3.- Heller souligne un autre privilège linguistique : « L'autorité écrasante, indiscutable de la parole du guide vient, pour l'essentiel, de ce que le guide a le droit de désigner l'ennemi. (...) Le mot qui nomme l'ennemi doit être "frappant", se fixer facilement dans les mémoires et contenir, dans sa sonorité même, une critique, un blâme ; il doit toujours être vague, de manière à englober tous ceux qui, à un moment ou à un autre, ont le tort de déplaire au guide. » (p. 285). Le discours idéologique peut stigmatiser l'adversaire comme traître (agent d'Israël ou de l'Occident), ou créer la qualification de « takfiri » et la généraliser (« milieu d'accueil du terrorisme »), ou même combiner les deux catégories puis appeler à une guerre préventive.

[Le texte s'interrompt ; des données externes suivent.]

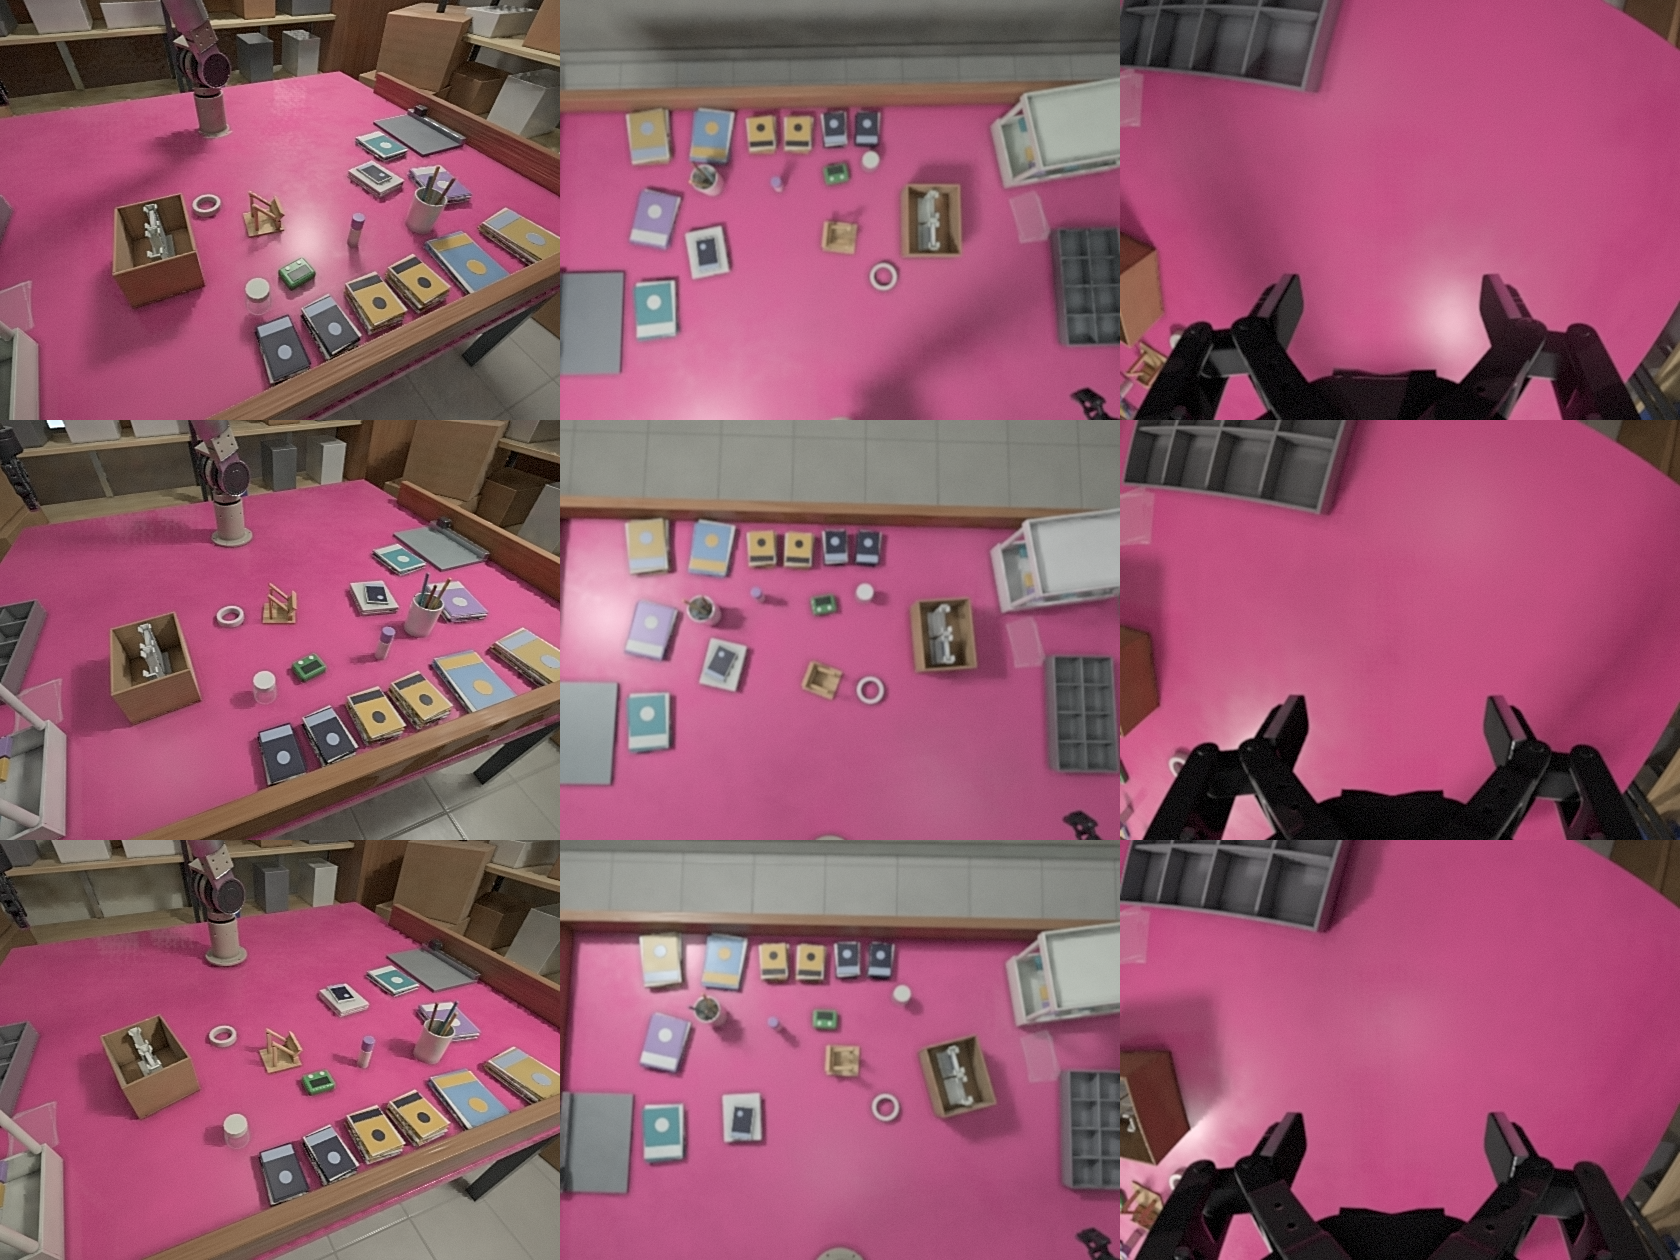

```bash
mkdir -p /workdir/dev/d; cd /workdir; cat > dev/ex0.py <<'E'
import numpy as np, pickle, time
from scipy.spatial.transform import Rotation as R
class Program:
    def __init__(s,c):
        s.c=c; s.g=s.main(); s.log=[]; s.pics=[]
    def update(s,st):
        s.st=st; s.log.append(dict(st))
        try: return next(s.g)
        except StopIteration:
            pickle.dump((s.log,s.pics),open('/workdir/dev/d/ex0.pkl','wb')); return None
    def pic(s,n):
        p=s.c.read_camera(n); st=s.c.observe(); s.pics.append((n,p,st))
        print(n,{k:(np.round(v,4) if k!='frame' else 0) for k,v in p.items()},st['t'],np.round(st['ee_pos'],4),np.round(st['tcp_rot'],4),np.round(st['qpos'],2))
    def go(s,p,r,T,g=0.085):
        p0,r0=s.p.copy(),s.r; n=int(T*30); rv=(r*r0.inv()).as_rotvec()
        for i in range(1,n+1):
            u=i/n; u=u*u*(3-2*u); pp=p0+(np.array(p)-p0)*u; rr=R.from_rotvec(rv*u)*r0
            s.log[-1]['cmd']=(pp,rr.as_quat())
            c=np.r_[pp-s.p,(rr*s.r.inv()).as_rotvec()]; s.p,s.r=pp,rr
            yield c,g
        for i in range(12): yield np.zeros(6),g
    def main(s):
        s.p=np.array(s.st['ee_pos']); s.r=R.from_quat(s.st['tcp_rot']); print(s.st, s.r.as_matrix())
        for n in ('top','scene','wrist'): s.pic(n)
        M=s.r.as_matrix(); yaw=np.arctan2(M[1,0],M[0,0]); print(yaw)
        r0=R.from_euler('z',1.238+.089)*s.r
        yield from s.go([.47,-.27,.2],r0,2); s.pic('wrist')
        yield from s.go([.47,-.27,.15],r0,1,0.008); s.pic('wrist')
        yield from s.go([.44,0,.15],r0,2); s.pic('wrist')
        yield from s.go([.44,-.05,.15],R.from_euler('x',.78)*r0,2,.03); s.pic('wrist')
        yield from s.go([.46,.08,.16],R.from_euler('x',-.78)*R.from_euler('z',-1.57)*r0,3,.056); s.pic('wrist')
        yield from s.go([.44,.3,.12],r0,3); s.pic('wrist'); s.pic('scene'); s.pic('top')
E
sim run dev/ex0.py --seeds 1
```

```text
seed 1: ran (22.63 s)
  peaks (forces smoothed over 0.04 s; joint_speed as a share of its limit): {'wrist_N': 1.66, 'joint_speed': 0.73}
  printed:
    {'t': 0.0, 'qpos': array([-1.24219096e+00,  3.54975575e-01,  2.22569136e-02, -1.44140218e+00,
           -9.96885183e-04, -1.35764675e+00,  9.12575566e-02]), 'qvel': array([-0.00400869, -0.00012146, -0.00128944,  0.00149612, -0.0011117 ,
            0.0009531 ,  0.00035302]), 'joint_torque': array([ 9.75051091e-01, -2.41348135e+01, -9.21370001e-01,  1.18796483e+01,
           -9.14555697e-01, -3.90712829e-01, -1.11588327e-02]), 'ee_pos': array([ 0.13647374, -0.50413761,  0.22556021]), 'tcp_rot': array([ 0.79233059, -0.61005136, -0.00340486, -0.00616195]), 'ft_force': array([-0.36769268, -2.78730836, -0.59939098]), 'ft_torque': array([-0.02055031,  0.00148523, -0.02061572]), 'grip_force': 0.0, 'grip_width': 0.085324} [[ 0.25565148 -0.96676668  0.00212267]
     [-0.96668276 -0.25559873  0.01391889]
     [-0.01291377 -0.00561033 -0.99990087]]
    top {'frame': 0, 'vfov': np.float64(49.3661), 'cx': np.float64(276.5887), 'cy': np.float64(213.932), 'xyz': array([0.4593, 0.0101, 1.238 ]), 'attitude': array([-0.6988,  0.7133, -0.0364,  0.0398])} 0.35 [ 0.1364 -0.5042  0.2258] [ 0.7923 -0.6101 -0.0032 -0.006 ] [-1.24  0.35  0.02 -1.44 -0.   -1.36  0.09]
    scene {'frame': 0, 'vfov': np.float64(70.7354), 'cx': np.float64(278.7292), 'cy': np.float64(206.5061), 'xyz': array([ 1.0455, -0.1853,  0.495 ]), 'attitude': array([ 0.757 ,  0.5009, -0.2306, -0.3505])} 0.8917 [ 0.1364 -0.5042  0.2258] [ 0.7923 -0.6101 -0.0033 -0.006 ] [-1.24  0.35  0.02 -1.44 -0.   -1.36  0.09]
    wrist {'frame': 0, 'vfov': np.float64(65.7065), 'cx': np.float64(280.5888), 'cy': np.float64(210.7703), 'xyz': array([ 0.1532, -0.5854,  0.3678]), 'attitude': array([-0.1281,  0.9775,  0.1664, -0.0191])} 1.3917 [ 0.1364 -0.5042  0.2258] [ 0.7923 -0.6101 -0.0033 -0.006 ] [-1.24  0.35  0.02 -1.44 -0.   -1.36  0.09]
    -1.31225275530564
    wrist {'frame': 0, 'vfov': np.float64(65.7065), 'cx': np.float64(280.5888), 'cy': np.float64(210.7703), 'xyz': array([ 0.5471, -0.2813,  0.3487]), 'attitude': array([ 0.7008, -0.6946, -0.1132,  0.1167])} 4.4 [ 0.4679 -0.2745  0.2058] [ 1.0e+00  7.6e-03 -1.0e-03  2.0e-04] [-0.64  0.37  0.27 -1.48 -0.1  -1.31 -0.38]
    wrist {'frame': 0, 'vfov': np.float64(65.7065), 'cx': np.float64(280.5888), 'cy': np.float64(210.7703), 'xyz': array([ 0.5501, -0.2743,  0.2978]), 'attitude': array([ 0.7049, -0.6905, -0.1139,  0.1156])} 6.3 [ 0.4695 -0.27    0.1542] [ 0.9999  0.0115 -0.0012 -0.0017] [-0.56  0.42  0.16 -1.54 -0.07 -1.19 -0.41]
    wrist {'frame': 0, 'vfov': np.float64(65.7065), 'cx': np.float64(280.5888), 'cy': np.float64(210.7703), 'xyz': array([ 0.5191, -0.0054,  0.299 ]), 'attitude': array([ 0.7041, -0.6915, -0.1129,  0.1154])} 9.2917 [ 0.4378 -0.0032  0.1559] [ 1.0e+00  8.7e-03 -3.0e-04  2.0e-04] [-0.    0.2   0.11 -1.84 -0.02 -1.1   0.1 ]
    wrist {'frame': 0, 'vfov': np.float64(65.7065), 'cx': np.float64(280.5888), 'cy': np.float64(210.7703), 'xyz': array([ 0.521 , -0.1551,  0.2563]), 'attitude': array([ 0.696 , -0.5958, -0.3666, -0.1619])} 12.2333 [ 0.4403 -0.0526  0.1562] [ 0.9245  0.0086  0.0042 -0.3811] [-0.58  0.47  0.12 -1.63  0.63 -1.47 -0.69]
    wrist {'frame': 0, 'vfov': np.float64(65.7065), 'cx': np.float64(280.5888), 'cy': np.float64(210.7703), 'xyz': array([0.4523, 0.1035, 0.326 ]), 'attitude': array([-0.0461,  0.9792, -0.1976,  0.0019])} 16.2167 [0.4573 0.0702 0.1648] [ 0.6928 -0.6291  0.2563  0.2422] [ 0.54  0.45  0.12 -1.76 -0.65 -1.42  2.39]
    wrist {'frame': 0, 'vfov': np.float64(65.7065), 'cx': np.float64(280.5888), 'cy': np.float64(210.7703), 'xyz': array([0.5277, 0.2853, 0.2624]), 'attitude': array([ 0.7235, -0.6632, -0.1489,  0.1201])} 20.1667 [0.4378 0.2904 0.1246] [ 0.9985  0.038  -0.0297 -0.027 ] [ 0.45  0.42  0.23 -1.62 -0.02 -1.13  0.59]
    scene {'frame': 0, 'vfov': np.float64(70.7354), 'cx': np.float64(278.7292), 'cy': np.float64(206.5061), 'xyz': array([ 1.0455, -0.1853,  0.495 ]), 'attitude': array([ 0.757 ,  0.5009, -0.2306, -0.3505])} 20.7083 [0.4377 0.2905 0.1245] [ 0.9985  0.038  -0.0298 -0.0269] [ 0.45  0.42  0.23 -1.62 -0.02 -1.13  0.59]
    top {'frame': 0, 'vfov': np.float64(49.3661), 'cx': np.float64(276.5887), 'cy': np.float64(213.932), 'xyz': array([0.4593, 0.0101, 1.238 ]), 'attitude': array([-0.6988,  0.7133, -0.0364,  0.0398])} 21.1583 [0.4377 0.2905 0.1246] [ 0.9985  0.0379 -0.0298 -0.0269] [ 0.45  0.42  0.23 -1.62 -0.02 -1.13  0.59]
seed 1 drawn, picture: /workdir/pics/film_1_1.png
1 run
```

Le tout sur fond de rhétorique confessionnelle et alarmiste qui ravive les instincts haineux aussi bien d'une prétendue revanche historique que d'une contre- vengeance. En réalité, derrière ces accusations, il faut déceler un soutien total à un régime tyrannique, une participation massive au massacre d'un peuple et le maintien de la jonction entre les différentes parties du croissant confessionnel.

Face à cette novlangue imposée, il est impératif de libérer le langage de ses maux en rendant aux mots leur vrai sens.

« Cette cage des mots il faudra que j'en sorte
Je bats avec mes poings ces murs qui m'ont menti
Des mots des mots autour de ma jeunesse morte. »(5).

(1) Court traité de soviétologie, in : Présent soviétique et passé russe, 1976, p.210.
(2) La machine et les rouages, La formation de l'homme soviétique, 2e éd., Gallimard, 1994, p. 274.
(3) L'art contre les masses, Esthétiques et idéologies de la modernité, L'âge d'homme, 2003, p. 146.
(4) La civilisation soviétique, Albin Michel, 1989, p. 263
(5) Aragon (Louis), Le roman inachevé, 1956.